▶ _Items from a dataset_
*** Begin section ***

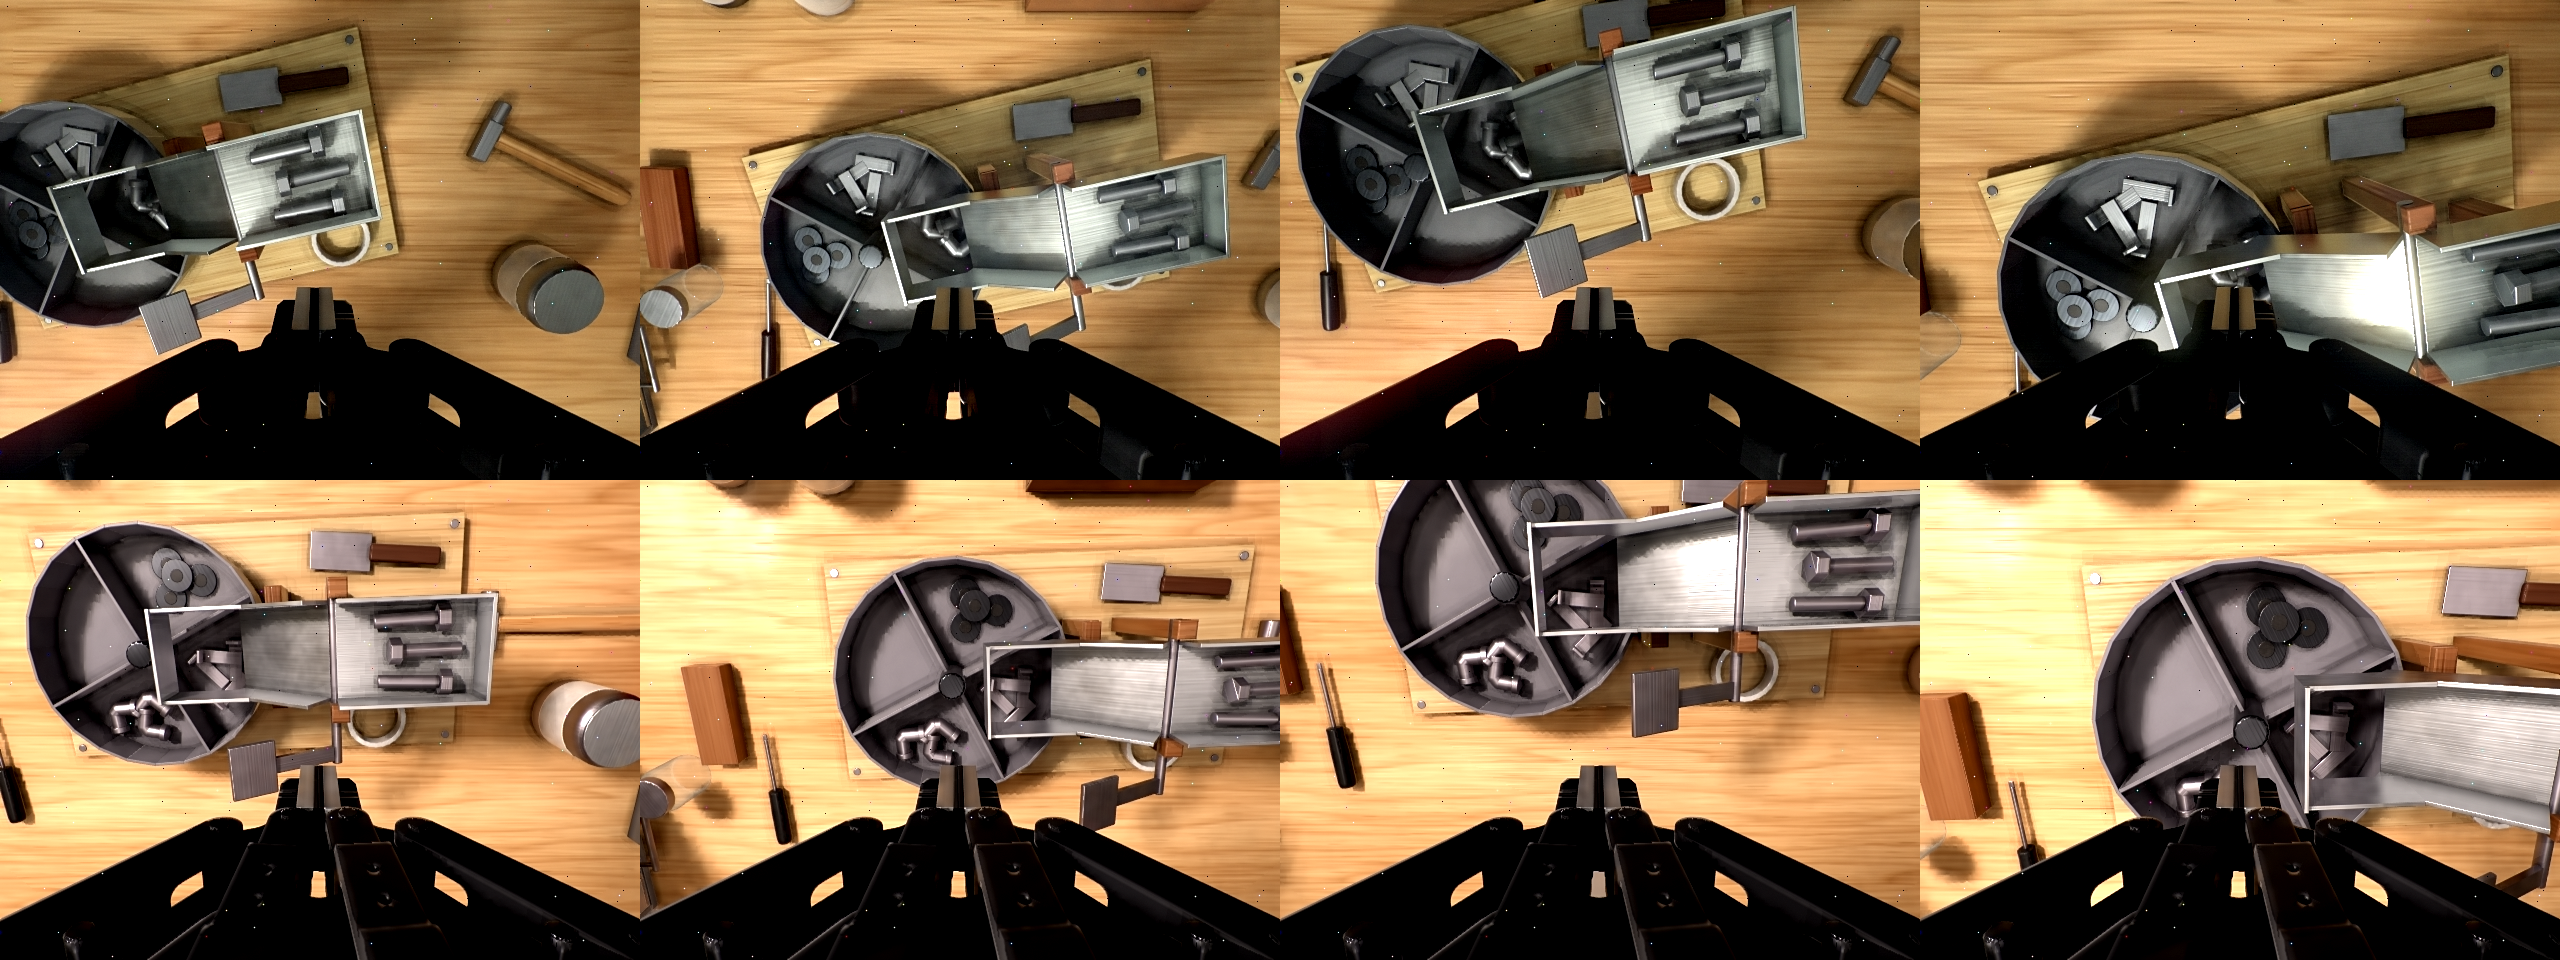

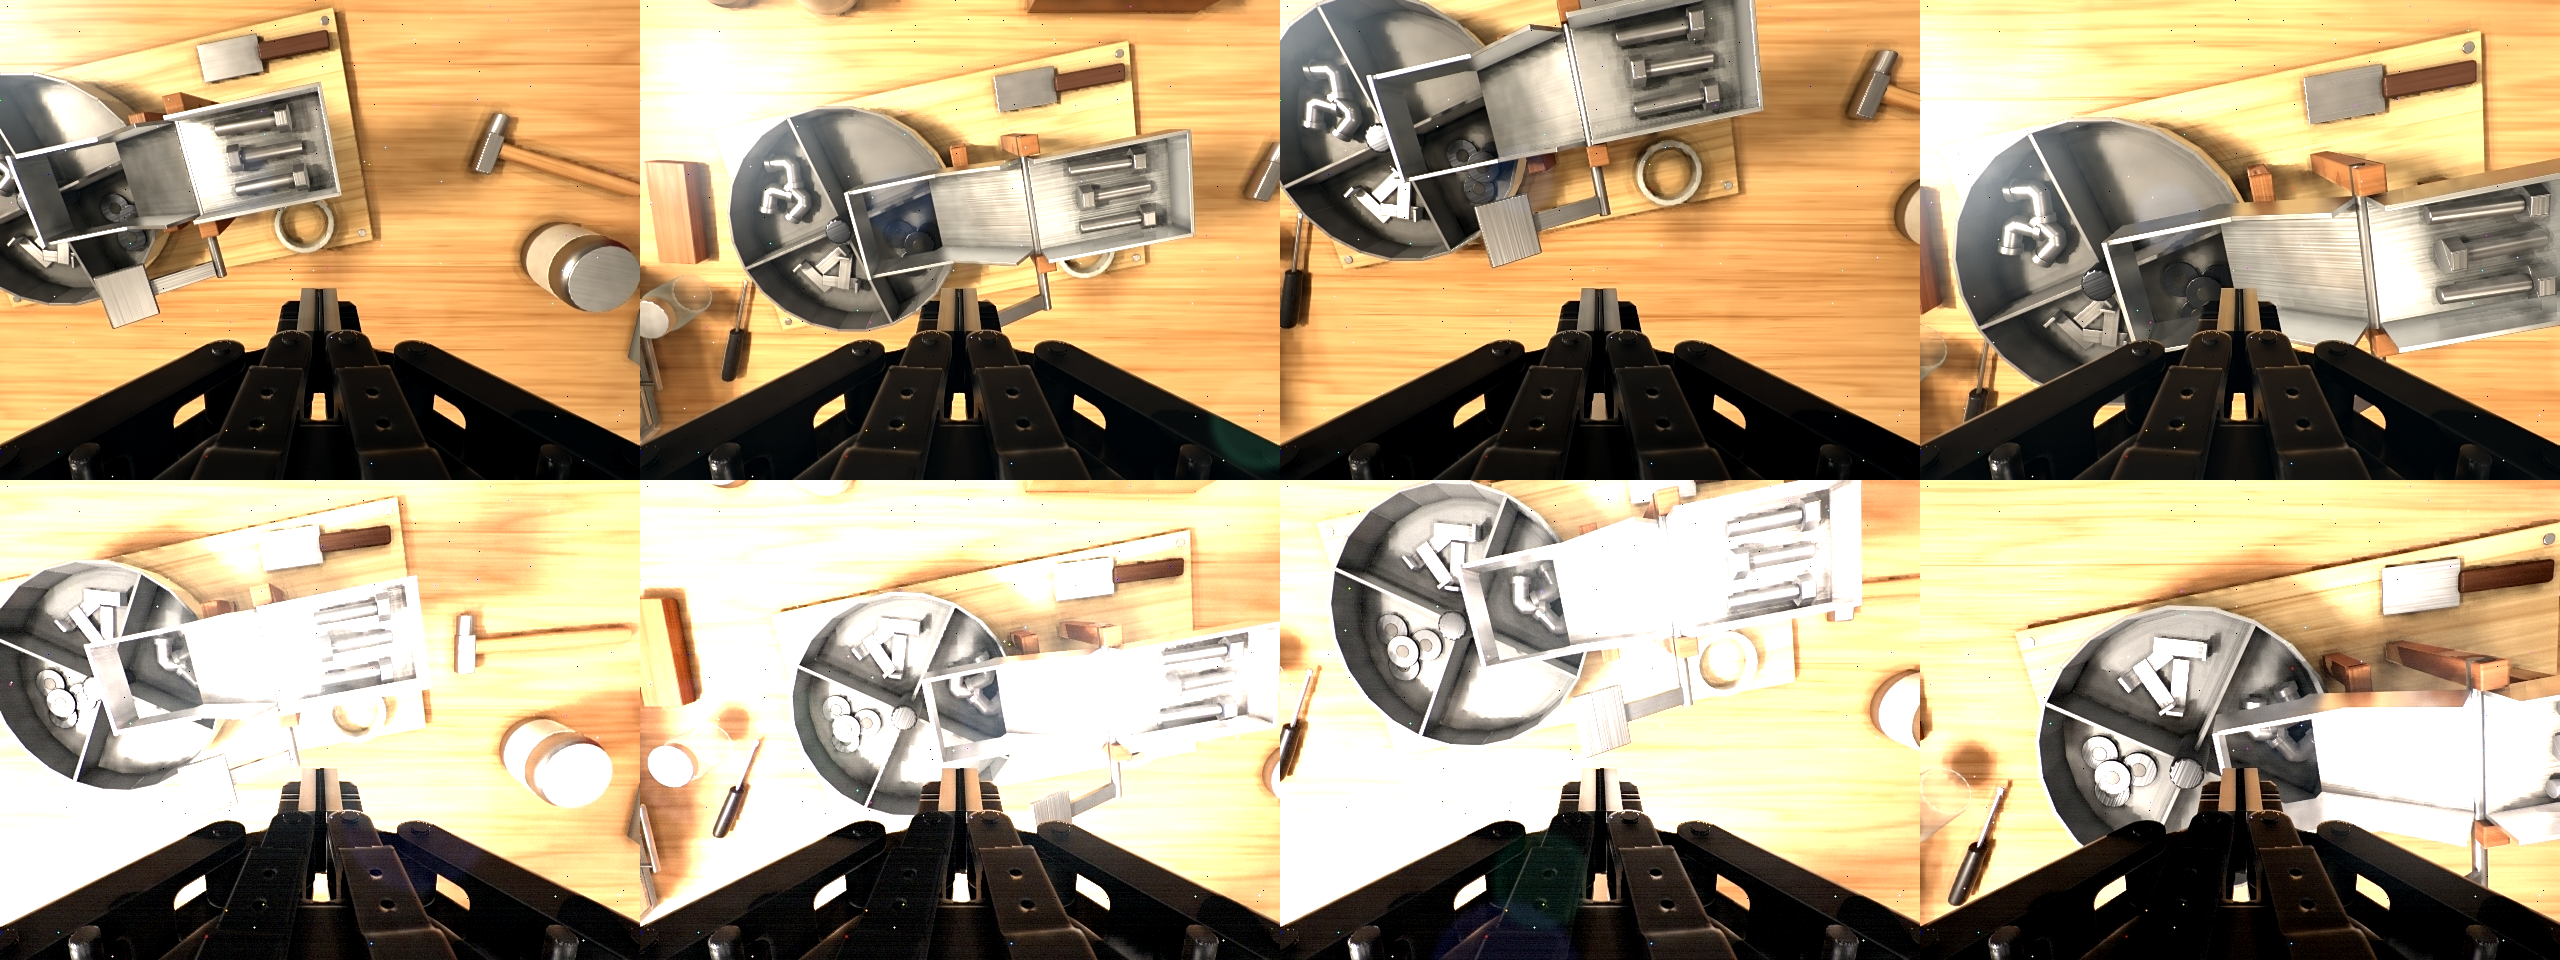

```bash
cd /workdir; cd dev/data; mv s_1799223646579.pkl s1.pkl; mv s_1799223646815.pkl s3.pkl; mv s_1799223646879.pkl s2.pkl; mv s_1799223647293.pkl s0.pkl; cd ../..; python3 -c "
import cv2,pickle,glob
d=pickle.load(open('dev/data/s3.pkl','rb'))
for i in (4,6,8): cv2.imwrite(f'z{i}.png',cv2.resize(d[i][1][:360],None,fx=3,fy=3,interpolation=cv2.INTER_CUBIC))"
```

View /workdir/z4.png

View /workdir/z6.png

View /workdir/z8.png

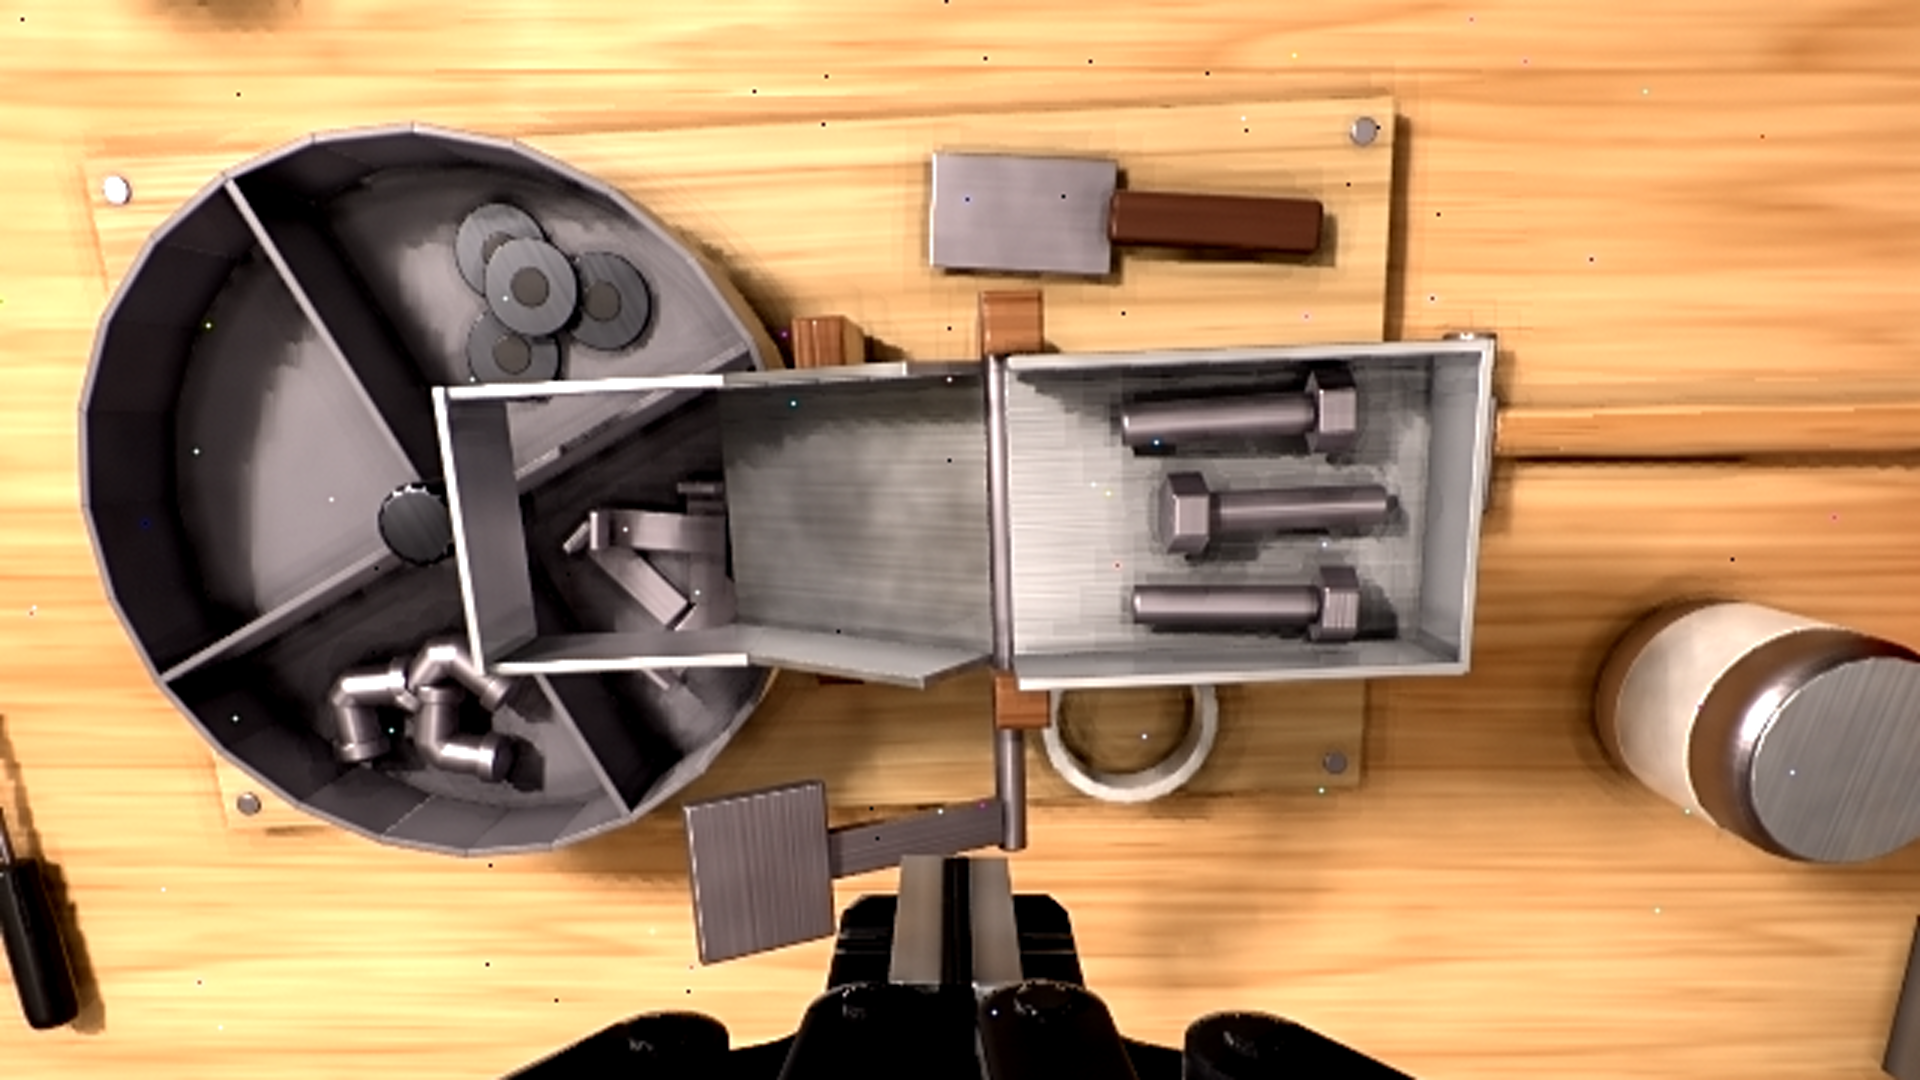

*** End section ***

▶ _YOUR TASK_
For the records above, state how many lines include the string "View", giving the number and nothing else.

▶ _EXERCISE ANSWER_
3